Paling menyesakkan itu kalau dituduh berbuat salah padahal kita merasa tak pernah berbuat kesalahan. Pasti kita tuntut sampai ke manapun. Bila perlu hingga ke Pengadilan Den Haag di Belanda. Bodoh amat.
Namanya juga mencari keadilan. Yang terang-benderang berbuat salah saja masih sibuk mencari keringanan hukuman. Syukur-syukur, diguyur grasi dari Presiden. Kalau sedang beruntung. Ada kan yang begitu? Ada. Apa lagi yang sama sekali merasa tak salah? Ayo, kita jabanin!
Kira-kira begitulah yang kini dialami Karen Agustiawan, mantan Dirut PT Pertamina (Persero). Bersusah-payah mencari ladang minyak di dalam dan luar negeri, eh malah dituduh korupsi.
Padahal tahu nggak, Karen itu adalah seorang pebisnis. Tahu kan yang namanya pebisnis, kalau tak untung ya rugi. Paling mentok, balik modal yang dalam hitungan bisnis juga tergolong rugi. Tapi tak rugi-rugi amat. Sesederhana itu.
Namun seorang pebisnis pasti sulit memastikan barang dagangannya ludes terjual. Walau memang, seorang pebisnis punya perhitungan tersendiri, tak sembarang menjual atau membeli barang. Ada hitung-hitungan yang rumit dan matang. Terakhir, pebisnis biasanya tak bisa lepas dari yang namanya insting alias naluri alias feeling.
Karena sifatnya tak pasti itulah tak semua orang berbakat menjadi pebisnis. Hanya orang-orang tertentu saja, yang nekat berspekulasi. Memilih untung atau rugi. Kalau betul ya untung, kalau salah ya rugi. Bila beruntung maka laba perusahaan akan terdongkrak. Pesta pora. Namun kalau sedang merugi, apakah pebisnis tersebut pantas dihakimi? Atau bahkan dituduh melakukan korupsi hanya karena perhitungannya meleset hingga menyebabkan kerugian? Namanya juga bisnis, mana ada yang pasti?
Nah, ternyata ada loh yang begitu. Karena meleset malah dituduh korupsi. Yuk, simak ceritanya.
Alkisah, PT Pertamina (Persero) pada 2009 tergiur dengan tawaran ROC Oil Company, sebuah perusahaan migas di Australia. Di sana ada blok migas bernama Basker Manta Gummy (BMG) yang dikelola oleh ROC. Pertamina ditawari untuk ikut menanam saham (participating interest/PI) di blok migas tersebut. Karena ini bisnis migas dan bukan bisnis pisang goreng, perhitungan ketat dari segi bisnis dan hukum korporasi wajib didahulukan. Tidak langsung asal beli.

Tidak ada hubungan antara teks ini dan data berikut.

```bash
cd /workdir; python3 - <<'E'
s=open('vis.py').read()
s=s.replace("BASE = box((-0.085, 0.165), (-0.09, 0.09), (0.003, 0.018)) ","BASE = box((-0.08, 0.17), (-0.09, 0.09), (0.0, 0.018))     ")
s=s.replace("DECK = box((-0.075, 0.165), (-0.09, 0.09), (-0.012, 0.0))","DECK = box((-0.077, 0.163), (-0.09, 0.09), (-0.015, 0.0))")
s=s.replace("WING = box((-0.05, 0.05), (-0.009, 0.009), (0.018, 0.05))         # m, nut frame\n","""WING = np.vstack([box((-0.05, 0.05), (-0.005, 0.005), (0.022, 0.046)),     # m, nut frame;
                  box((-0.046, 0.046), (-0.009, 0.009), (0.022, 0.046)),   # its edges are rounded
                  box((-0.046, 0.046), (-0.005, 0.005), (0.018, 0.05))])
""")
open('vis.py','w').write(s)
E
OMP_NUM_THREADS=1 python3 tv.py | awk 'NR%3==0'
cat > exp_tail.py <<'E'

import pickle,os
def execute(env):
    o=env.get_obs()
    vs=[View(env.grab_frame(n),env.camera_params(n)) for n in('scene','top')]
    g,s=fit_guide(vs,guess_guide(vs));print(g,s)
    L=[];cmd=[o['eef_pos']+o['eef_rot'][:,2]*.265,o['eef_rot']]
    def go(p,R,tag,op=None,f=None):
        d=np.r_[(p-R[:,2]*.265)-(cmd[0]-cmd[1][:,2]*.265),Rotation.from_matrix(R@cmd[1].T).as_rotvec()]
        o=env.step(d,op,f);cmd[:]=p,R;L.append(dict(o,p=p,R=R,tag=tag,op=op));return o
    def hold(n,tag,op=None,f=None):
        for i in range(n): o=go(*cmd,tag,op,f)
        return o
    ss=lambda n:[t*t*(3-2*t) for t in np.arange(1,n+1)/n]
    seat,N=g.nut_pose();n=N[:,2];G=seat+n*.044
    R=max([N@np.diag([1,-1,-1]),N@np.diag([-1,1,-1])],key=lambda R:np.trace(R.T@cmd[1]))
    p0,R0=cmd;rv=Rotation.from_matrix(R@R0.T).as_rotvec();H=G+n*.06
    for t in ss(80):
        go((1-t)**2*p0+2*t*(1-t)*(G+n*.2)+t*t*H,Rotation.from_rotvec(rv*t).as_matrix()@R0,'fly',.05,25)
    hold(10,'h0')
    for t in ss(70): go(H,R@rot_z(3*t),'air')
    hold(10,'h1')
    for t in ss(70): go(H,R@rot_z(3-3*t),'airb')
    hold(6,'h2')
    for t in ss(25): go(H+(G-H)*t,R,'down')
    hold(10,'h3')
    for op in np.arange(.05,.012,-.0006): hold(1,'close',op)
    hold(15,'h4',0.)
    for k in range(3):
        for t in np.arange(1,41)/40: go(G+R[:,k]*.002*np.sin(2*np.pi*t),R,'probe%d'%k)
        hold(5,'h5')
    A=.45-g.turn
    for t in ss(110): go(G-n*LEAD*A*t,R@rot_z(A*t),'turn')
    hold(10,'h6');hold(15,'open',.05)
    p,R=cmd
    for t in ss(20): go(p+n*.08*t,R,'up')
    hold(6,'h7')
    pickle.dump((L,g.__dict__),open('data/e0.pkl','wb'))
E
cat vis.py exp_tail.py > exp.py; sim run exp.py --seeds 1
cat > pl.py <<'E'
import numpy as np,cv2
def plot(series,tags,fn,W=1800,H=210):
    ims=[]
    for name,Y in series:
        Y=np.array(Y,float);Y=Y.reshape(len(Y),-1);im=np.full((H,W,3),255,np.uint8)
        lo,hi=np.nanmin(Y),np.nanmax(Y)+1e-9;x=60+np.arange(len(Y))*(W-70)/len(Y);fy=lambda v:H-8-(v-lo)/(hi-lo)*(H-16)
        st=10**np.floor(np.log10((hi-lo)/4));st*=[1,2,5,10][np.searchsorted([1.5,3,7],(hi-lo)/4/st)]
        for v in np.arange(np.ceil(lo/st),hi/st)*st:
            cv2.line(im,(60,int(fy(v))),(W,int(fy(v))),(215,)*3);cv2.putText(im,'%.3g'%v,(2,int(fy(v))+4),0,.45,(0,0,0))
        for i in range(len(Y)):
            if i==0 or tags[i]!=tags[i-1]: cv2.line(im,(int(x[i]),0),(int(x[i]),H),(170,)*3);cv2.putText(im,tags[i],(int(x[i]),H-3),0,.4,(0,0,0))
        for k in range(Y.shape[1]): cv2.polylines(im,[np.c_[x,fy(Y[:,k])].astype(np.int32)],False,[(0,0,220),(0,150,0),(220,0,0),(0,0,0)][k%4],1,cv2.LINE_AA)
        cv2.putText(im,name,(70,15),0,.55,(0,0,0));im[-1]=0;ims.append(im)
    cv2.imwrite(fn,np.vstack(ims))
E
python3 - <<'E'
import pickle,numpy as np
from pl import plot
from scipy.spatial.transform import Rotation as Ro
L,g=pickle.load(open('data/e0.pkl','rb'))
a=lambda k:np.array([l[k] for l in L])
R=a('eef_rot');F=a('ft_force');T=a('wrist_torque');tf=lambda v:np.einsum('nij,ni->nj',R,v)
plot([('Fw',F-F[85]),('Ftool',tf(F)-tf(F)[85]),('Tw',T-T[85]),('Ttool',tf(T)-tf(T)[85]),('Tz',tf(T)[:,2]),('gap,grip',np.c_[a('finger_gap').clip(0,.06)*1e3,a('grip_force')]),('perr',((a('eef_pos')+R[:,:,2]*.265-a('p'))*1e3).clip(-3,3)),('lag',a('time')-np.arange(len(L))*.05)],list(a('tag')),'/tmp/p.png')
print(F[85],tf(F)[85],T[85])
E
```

Sebagai Dirut Pertamina, Karen kemudian membentuk tim akuisisi yang dipimpin oleh Manager Marger & Akuisisi Pertamina, Ir Bayu Kristanto dan dibantu oleh konsultan hukum eksternal yaitu Baker Mc Kenzie, serta konsultan keuangan dari Delloite Konsultan Indonesia. Tugasnya, mengkaji seluruh dokumen akuisisi baik dari aspek hukum maupun dari aspek bisnis. Hasilnya, menarik dari segi bisnis dan tidak bermasalah dari segi korporasi. Semuanya beres. Dewan Komisaris Pertamina pada 30 April 2009 juga telah menyatakan setuju.
Pertamina dan ROC akhirnya mencapai kesepakatan. Pertamina mengakuisisi (PI) sebesar 10% atas blok BMG senilai USD 30 juta. Penandatanganan SPA (Sales Purchasing Agreement) dijadwalkan pada 27 Mei 2009 di Sidney Australia antara Pertamina Hulu Energi (PHE) anak usaha Pertamina dengan ROC. Ironisnya, pada tanggal yang sama yakni 27 Mei 2009, Dewan Komisaris Pertamina berkirim surat kepada Dewan Direksi Pertamina, yang intinya menolak akuisisi 10% Blok BMG.
Dewan Komisaris menyatakan persetujuan sebelumnya hanyalah untuk penawaran (bidding) belaka, yang tujuannya hanya untuk melatih keterampilan SDM Pertamina dalam melakukan bidding. Lagipula, sambung Komisaris, cadangan produksi Blok BMG relatif kecil sehingga tidak terlalu signifikan menambah jumlah cadangan dan produksi minyak nasional. Di sinilah titik awal persoalan. Bahwa Direksi tetap menjalankan rencana bisnisnya yakni membeli 10% saham BMG, walau Komisaris memilih mundur di tengah jalan.